Tim Stevenson

Tim Stevenson, Director of European Equities at Henderson Global Investors gives his reaction to Trump’s anti-establishment victory, and the implications for European equity investors

So, a Trump victory. Once again over-turning the ‘accepted wisdom’ that ‘The Establishment’ would win. This is a message that politicians are out of touch with the huge groundswell of opinion that the ‘system’ is not working for them. The implications for Europe are widespread.

Positives: Europeans (certainly Europe ex-UK) tend to be much more ‘Social Democratic’ or more egalitarian than in the US. The extent of the voter dissatisfaction is therefore not necessarily as great.

Equity valuations are on the whole lower in Europe, and investors have broadly reduced their European exposure year to date.

Negatives: Trump is against ‘Globalisation’ and ‘Open Trade’. Europe thrives on free trade (as does the world, arguably).

Trump may well use protectionism against many European companies.

Cancelling Obamacare throws the whole reform of healthcare back up in the air.

Anything with high sales to Mexico will immediately be given a lower valuation.

Unemployment is higher in many parts of Europe than in the USA, and therefore the degree of anger with the establishment has the potential to be as great, if not greater. Politicians badly need to address this issue before a “Radical” comes up with a set of easy slogans that win over the electorate, regardless of the ability to implement or finance vague promises.

Europe has the Italian Referendum (on reform of the electoral system) in December. A rejection is now more likely, just out of the wish to poke the establishment rather than thorough analysis. France has elections next Spring: does this fuel the protest parties or ram some sense into the established politicians? We assume the latter.

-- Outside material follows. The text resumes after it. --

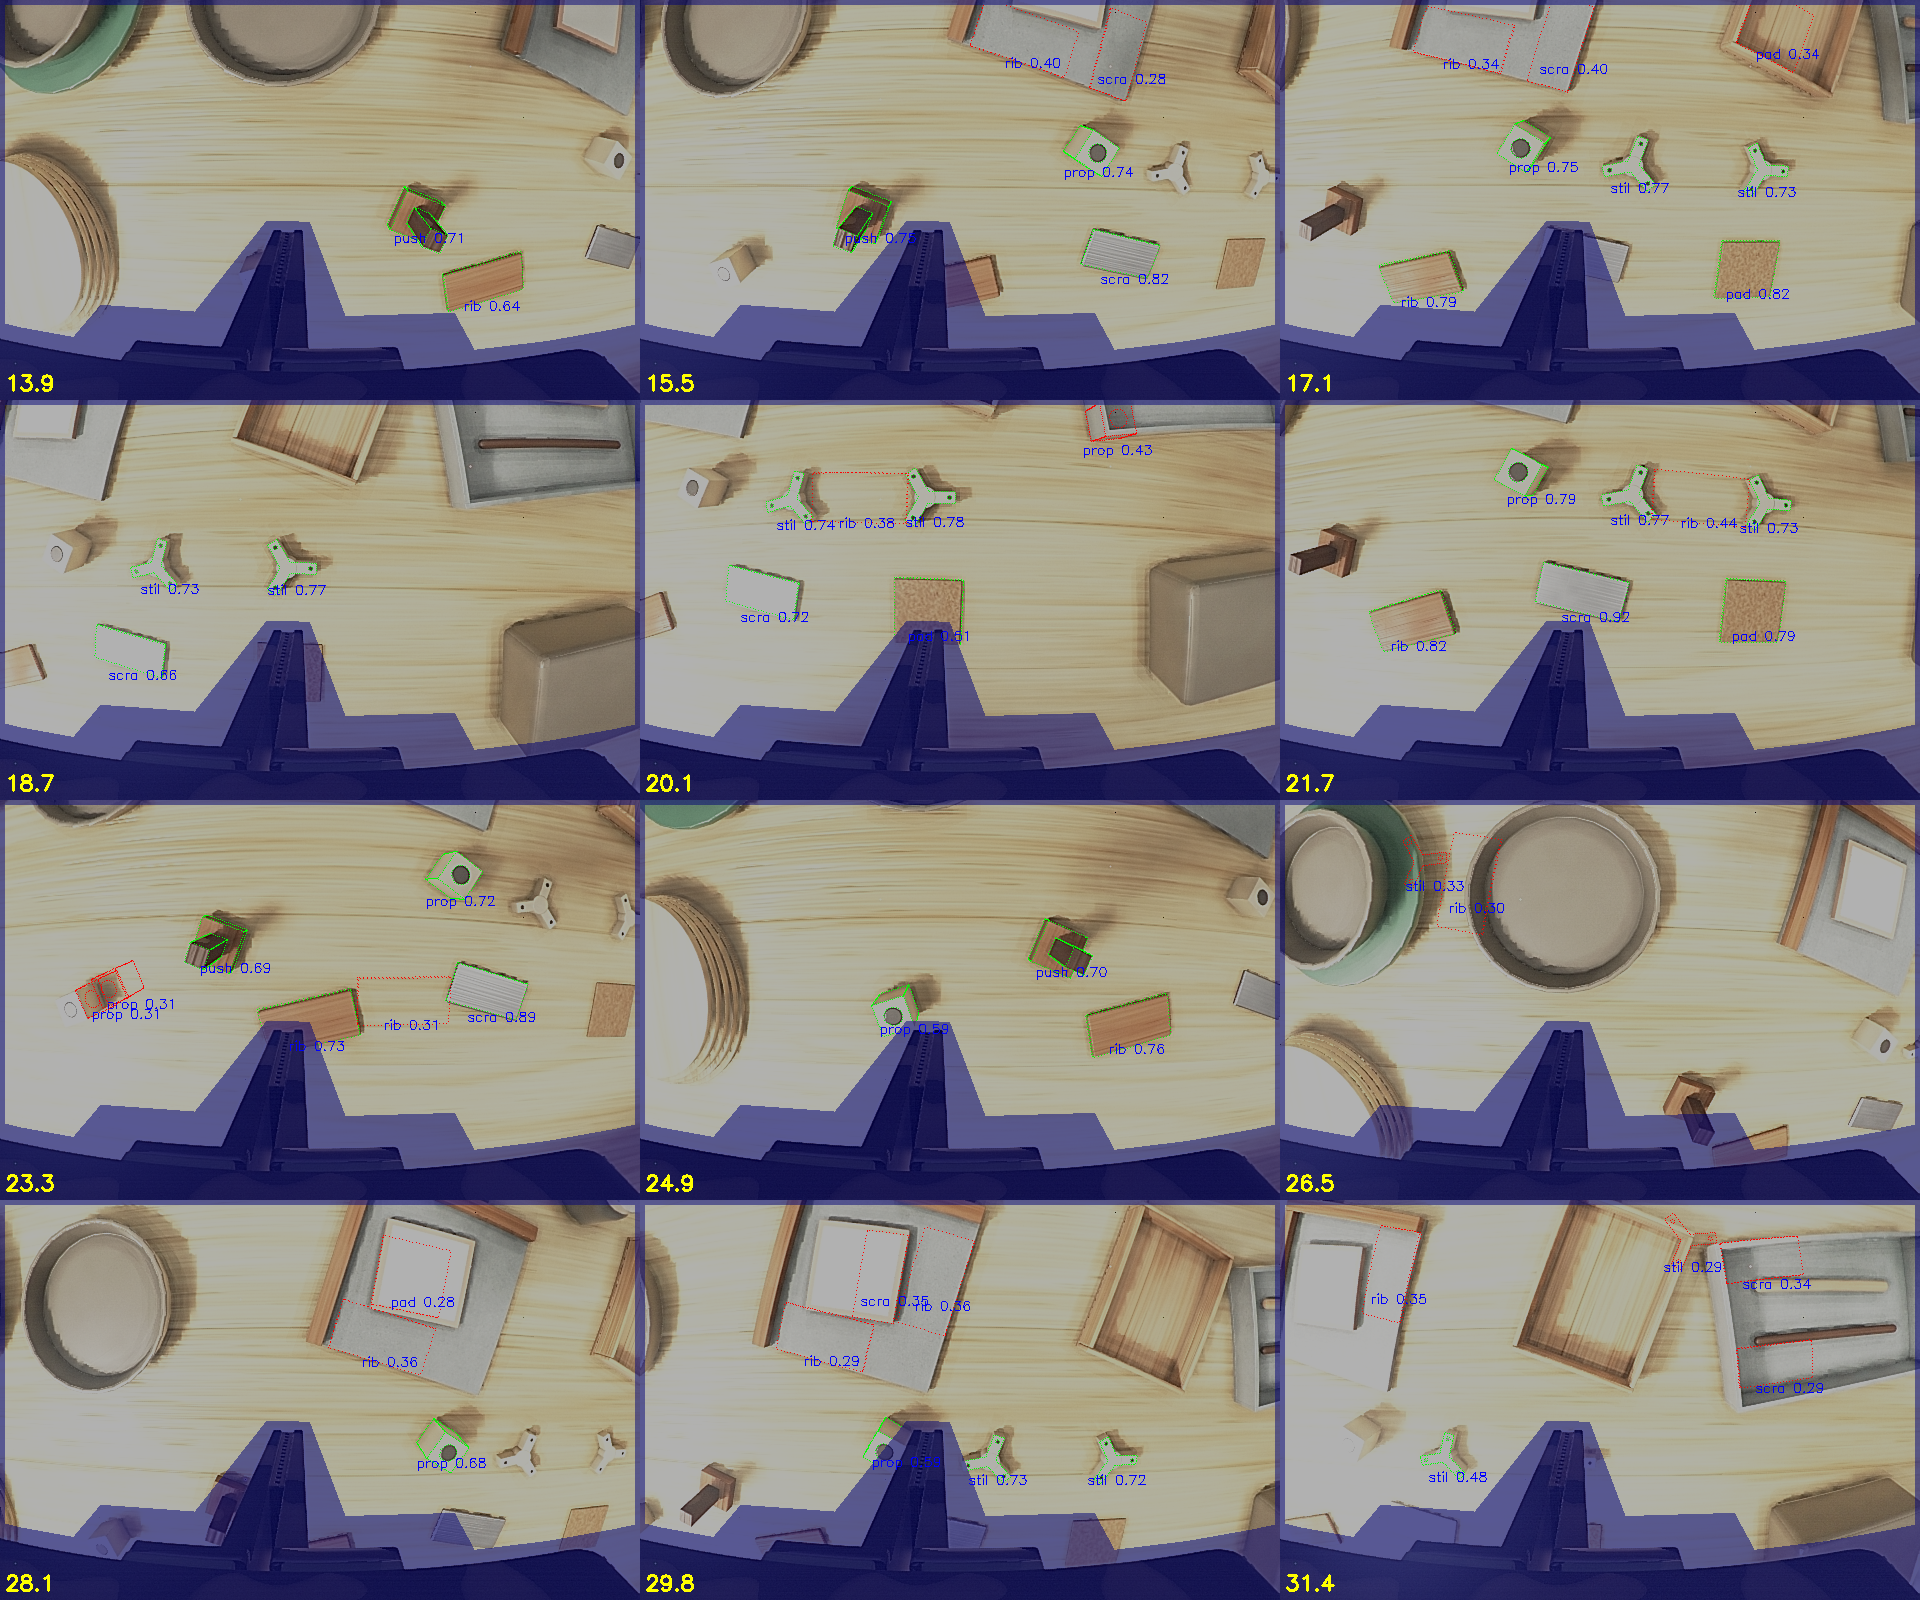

The German and Dutch elections next year also raise the same questions.

Markets and economies hate uncertainty, and we now have more of that. Can Trump really reflate* the US economy? What with? Hot air?

‘When the facts change, I change my mind!’ It seems prudent to take a more conservative stance for the time being and have some more cash in the portfolio. There will also be some stock specific issues to address.

This has not prompted wholesale changes to the portfolio, if anything it reinforces our preference for quality stocks yet further. We are reducing our weighting in banks, as the probability of a December interest rate hike in the US is understandably reduced.

Longer term, we need to consider whether a set of reflationary measures by governments (whether in the US or Europe) changes the inflation outlook. That in turn has a further knock on impact on the valuation of ‘growth’ versus ‘value**’, and therefore whether we should be adding more economically sensitive stocks or names that are a beneficiary of any attempts at reflation.




*Policies intended to help an economy recover and promote inflation.

**Growth investors search for companies they believe have strong growth potential. Their earnings are expected to grow at an above-average rate compared to the rest of the market, and therefore their share price should increase in value. Value investors search for companies that they believe are undervalued by the market, and therefore expect their share price to increase.


Past performance is not a guide to future performance. The value of an investment and the income from it can fall as well as rise and you may not get back the amount originally invested.

The information in this article does not qualify as an investment recommendation.